Why I Don't Love Myself - A Treatise on Self-loathing

I don't love myself. I don't know that I ever have. Why, my therapist asked? Hmmm. That's not an easy question to answer. Not because I don't know, but because I know that I should love myself. I hate it that the sexual abuse I experienced as a child and the rape at age 18 turned me into an eating machine. First my body was violated by others and then it is violated by myself as I continue to store fat to protect me from being hurt again. I'm in a constant battle with my body, losing 20 pounds and then regaining it when someone comments on my weight loss. My fat forms a shield around me but that leaves me feeling horribly alone. I fail to appreciate all that my body does for me because I'm caught up in how ugly I look in the mirror. There is nothing pretty about 402 pounds.
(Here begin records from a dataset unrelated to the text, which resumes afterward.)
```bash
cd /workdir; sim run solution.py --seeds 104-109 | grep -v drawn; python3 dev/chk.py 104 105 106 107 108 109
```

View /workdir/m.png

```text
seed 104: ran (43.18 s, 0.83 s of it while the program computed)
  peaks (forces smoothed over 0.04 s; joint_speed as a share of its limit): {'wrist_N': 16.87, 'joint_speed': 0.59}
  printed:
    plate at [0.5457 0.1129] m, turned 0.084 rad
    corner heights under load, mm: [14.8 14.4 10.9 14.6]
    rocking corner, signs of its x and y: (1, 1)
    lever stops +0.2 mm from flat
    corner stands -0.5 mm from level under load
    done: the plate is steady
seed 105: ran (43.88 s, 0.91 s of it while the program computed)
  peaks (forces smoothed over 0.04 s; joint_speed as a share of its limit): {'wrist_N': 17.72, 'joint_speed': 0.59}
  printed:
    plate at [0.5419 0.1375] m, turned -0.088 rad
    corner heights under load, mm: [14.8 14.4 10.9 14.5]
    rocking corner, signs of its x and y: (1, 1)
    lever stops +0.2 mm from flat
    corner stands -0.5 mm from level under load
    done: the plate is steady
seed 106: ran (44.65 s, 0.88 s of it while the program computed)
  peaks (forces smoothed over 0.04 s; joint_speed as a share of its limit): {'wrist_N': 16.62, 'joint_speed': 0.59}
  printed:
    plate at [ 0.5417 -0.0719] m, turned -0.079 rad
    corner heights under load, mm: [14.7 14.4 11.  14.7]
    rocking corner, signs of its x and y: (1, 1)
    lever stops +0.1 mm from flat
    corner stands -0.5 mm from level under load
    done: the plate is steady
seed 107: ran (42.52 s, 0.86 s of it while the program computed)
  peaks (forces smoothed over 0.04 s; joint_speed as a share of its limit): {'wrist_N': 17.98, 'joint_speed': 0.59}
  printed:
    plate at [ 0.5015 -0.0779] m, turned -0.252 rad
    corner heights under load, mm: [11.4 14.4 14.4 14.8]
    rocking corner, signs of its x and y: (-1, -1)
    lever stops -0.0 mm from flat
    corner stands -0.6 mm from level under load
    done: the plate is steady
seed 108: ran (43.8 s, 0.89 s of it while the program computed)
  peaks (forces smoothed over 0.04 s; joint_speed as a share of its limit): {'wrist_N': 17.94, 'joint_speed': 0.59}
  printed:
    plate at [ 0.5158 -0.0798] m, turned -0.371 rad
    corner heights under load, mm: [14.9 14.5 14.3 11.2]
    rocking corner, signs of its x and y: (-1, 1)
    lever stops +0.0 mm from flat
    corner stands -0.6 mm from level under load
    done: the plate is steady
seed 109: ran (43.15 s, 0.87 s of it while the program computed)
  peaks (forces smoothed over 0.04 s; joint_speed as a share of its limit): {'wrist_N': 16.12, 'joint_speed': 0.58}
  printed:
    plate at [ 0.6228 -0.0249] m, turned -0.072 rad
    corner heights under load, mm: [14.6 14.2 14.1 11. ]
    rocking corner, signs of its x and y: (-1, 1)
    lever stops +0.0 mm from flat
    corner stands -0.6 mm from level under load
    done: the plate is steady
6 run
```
And I'm tired of hearing that I have such a pretty face because that "but" packs a real punch. So I eat a whole box of Girl Scout cookies while pretending that I'm eating celery and hating the fact that I am so weak willed.

I feel like I'm failing as an adult. I am embarrassed by my mental illnesses that prevent me from working. The OCD and bipolar disorder leave me fighting just to be okay. I hate that I have to write numbers in a frenzy in order to calm myself down. I hate that I have to have everything lined up just so on my bookshelf and that I can't leave my apartment without checking my books to see if they are still in alphabetical order. I hate that I see bugs crawling everywhere when I haven't been able to sleep. I hate that my racing thoughts prevent me from reading a book most days. I feel like my mind is controlled by outside forces that I can't stop. I used to be a successful Occupational Therapist. Now I'm barely able to do my own ADLs. I'm afraid to meet new people because inevitably the question "So, what do you do?" is asked and my answer is sadly "I exist". I often feel like I have nothing to live for. That makes my existence almost unbearable.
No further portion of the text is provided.